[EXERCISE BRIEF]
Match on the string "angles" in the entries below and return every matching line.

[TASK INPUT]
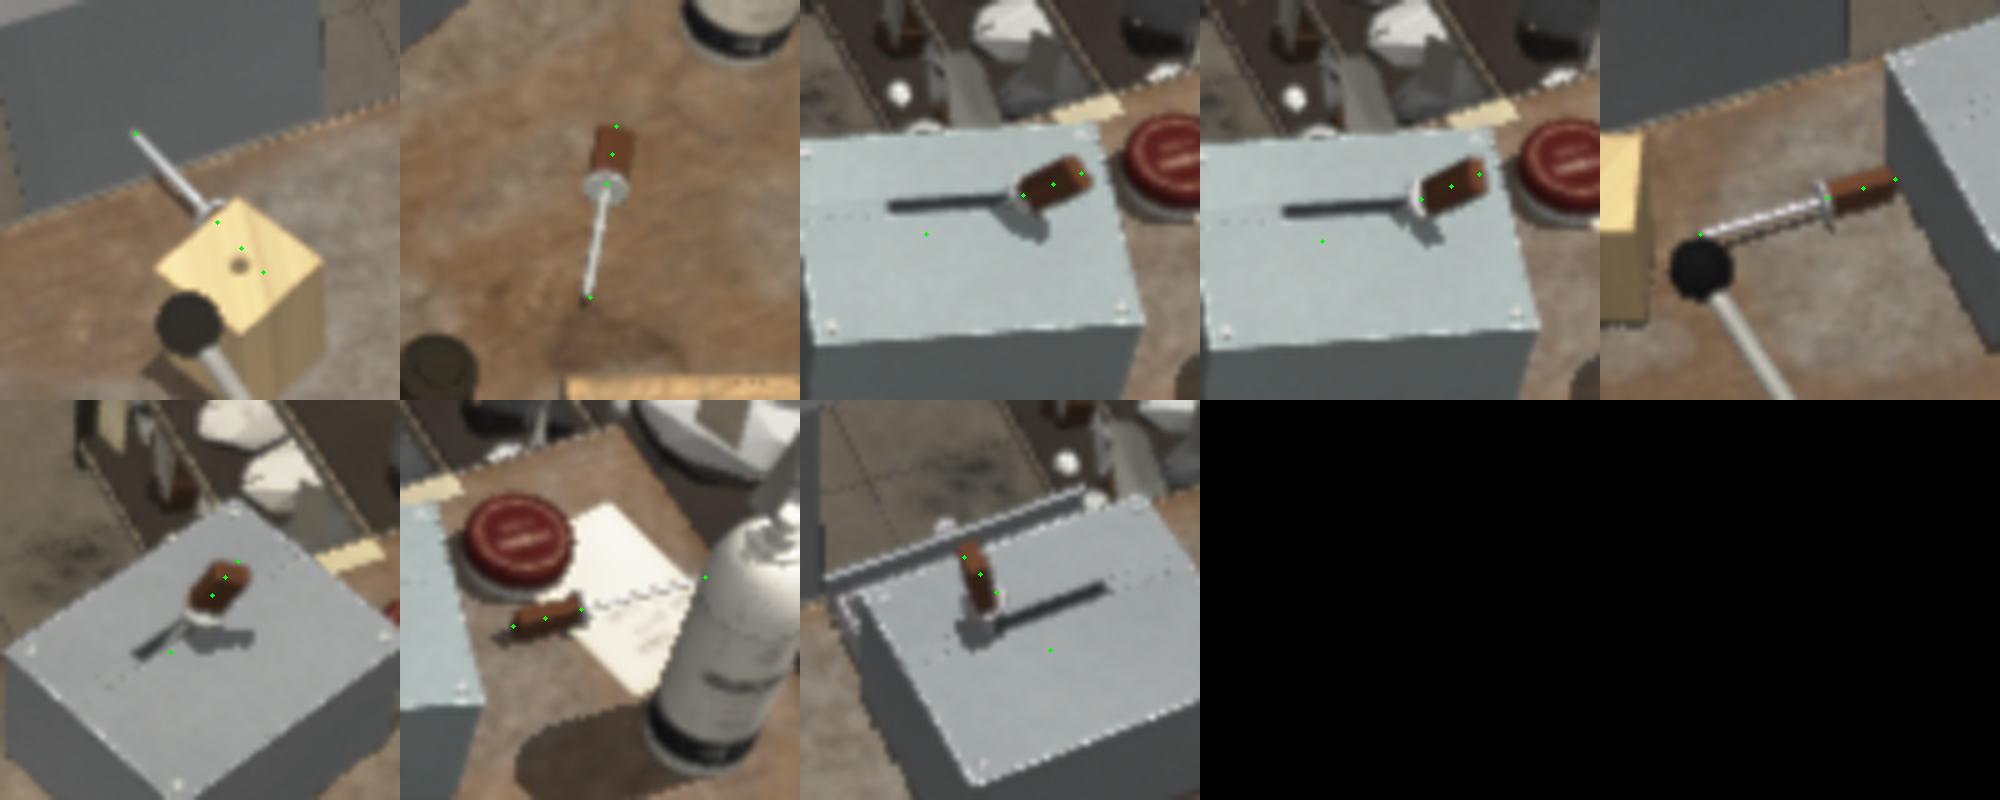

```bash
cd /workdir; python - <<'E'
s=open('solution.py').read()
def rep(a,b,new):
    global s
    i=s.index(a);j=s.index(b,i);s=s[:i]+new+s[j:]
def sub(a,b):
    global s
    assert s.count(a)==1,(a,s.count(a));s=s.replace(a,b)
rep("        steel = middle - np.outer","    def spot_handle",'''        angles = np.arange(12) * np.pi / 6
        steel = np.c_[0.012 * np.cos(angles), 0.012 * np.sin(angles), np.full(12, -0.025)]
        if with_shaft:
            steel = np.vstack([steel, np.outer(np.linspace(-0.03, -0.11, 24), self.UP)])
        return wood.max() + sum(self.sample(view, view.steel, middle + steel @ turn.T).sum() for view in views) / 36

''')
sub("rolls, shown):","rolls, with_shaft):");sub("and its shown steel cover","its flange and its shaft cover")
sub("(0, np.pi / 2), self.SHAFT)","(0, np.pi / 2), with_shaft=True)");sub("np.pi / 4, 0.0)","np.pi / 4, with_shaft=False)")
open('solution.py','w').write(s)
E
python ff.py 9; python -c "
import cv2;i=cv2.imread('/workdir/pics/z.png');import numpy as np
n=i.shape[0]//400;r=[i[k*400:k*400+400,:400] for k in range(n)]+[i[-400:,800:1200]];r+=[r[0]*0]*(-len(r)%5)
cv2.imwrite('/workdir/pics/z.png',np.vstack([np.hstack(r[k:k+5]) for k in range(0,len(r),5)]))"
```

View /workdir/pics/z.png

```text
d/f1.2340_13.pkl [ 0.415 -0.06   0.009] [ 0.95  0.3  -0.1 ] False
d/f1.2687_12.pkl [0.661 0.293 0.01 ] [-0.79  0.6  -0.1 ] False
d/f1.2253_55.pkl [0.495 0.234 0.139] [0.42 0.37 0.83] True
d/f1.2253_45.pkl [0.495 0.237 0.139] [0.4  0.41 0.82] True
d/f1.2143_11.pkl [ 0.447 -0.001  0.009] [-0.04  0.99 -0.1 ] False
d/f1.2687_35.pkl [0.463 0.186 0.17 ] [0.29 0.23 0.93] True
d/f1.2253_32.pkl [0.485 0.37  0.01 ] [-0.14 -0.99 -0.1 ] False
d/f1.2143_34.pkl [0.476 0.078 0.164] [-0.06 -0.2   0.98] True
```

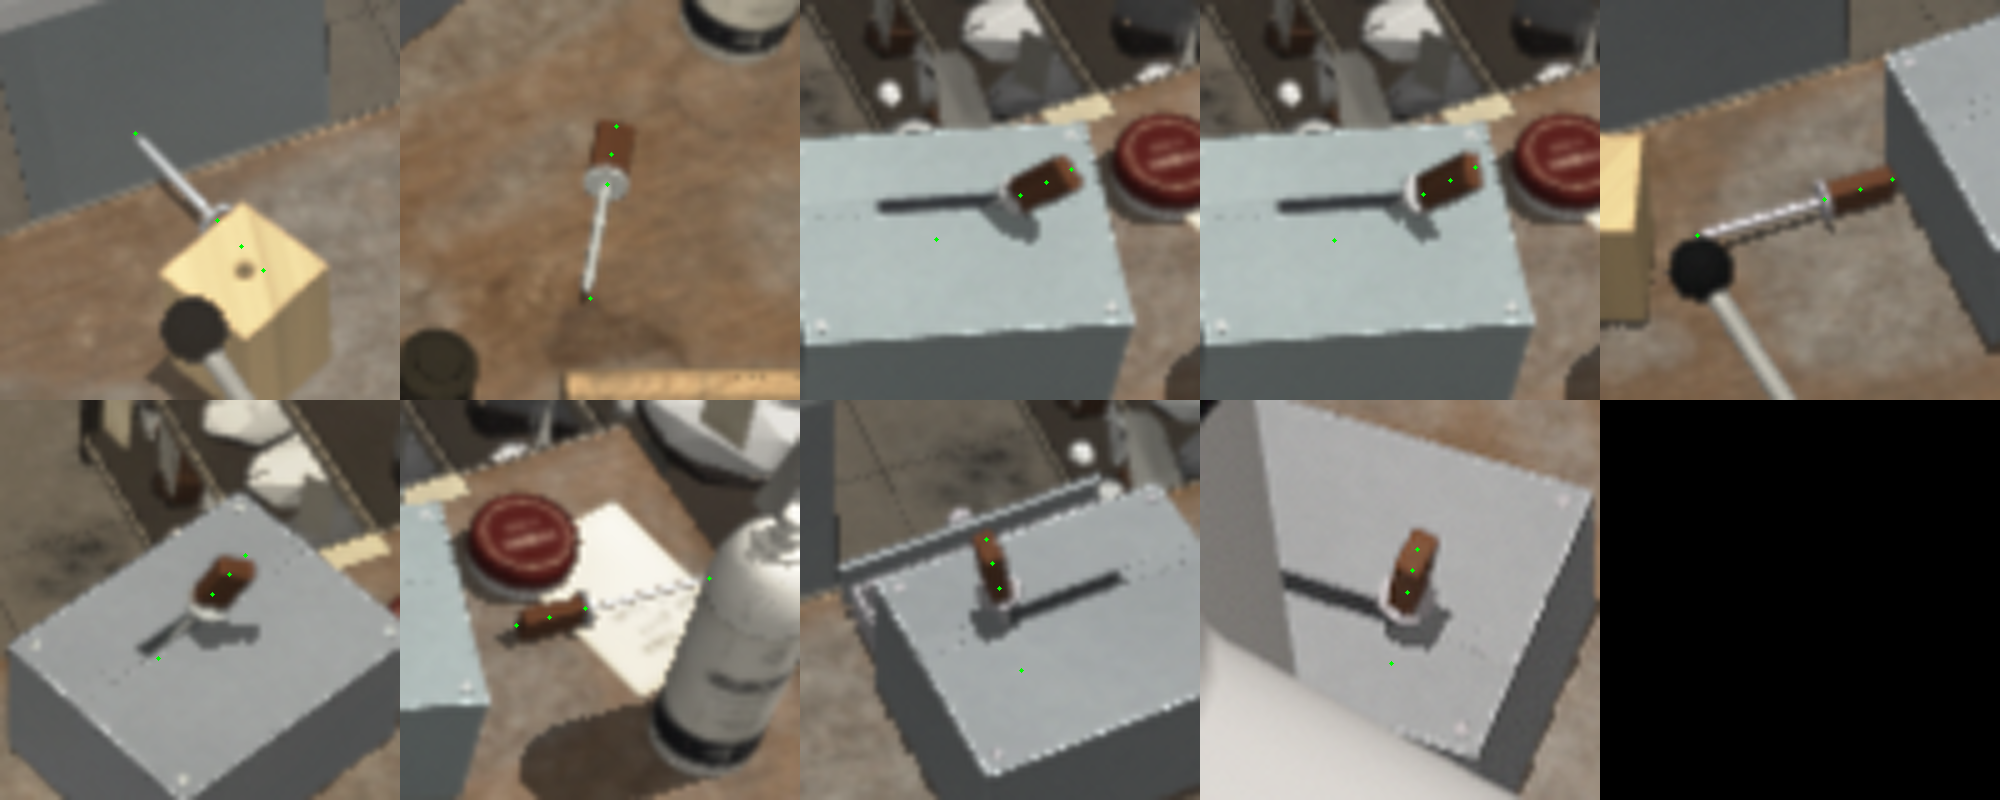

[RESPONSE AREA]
rep("        steel = middle - np.outer","    def spot_handle",'''        angles = np.arange(12) * np.pi / 6
        steel = np.c_[0.012 * np.cos(angles), 0.012 * np.sin(angles), np.full(12, -0.025)]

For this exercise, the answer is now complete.